With her leadership, Animal Legal Defense Fund has filed groundbreaking and major impact lawsuits and laid the foundation necessary for animal law to be taken seriously in law schools, law firms and bar associations across the country. Joyce handled some of Animal Legal Defense Fund’s earliest cases, including the previously mentioned lawsuit that halted the U.S. Navy’s plan to kill 5,000 feral burros and a 1988 challenge to the U.S. Patent Office’s rule allowing the patenting of genetically altered animals. She has tackled such diverse topics as challenges to hunting and trapping using the National Environmental Policy Act (NEPA) and the Endangered Species Act (ESA), enforcement of the federal Animal Welfare Act, standing to sue, animal custody battles, the right to kill animals pursuant to will provisions, landlord-tenant issues and damages and recovery for injury to or death of an animal.
Joyce has encouraged the best and the brightest minds to apply creative legal strategies to help establish greater legal protections for animals. As a result, Animal Legal Defense Fund is recognized for its continual innovation in the field of animal law, from using a little known state law to rescue hundreds of animals from the infamous Woodley dog-hoarders in North Carolina, to the recent release of Ben the Bear from a cruel roadside zoo.
An inspiration to so many activists around the world, Joyce is an internationally recognized speaker and author of numerous publications. In 2009, The American Bar Association Tort Trial & Insurance Practice Section (TIPS) Animal Law Committee honored Joyce with the Excellence in the Advancement of Animal Law Award. In 2010, Joyce was invited on a 12-day, seven-city speaking tour in Australia sponsored by father-daughter team Brian and Ondine Sherman of Voiceless – the Animal Protection Institute. One of her recent publications of influence is her double volume “A Brief History of Animal Law, Part II (1985-2011),” published in the Stanford Journal of Animal Law and Policy. In addition to her many publications, Joyce has been quoted far and wide, including in the New York Times, Science Magazine, Washington Post, USA Today, Christian Science Monitor, the Sydney Morning Herald, Sunday Telegraph, Guardian, and People magazine. She is currently co-writing two animal law books.

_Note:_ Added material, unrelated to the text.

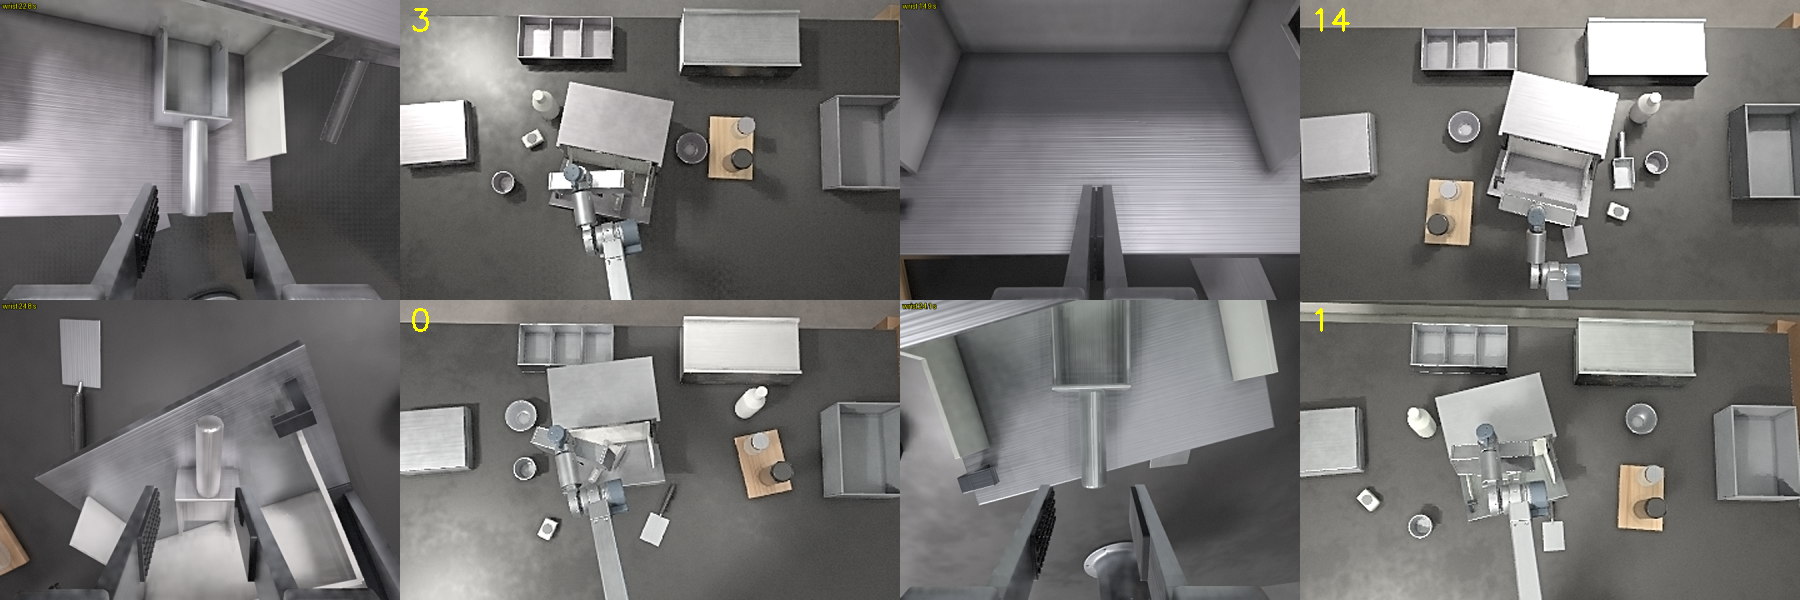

Although Animal Legal Defense Fund remains the only specifically animal law-focused organization, today most animal protection groups have lawyers and a legal strategy, something Joyce recommended that they do as early as 1986. In addition, there are now 202 student chapters of the Animal Legal Defense Fund in law schools across the U.S. and internationally, and 167 law schools in the U.S. and Canada now teach an animal law course; 12 animal conferences are held annually, and eight animal law journals are being published. In 2008, Animal Legal Defense Fund entered into collaboration with Lewis & Clark Law School in Portland, Oregon to create the first-of-its-kind Center for Animal Law Studies, which offers students a world class program in which to study animal law.
The future of animal law will include taking our case to the citizens, Joyce says. Consumers can be strong advocates for the animals and we can help them to make healthy and compassionate choices. And, she adds, “I don’t eat my clients.” Through her strength and humility, her persistent advocacy and clear leadership, Joyce Tischler is a force for change.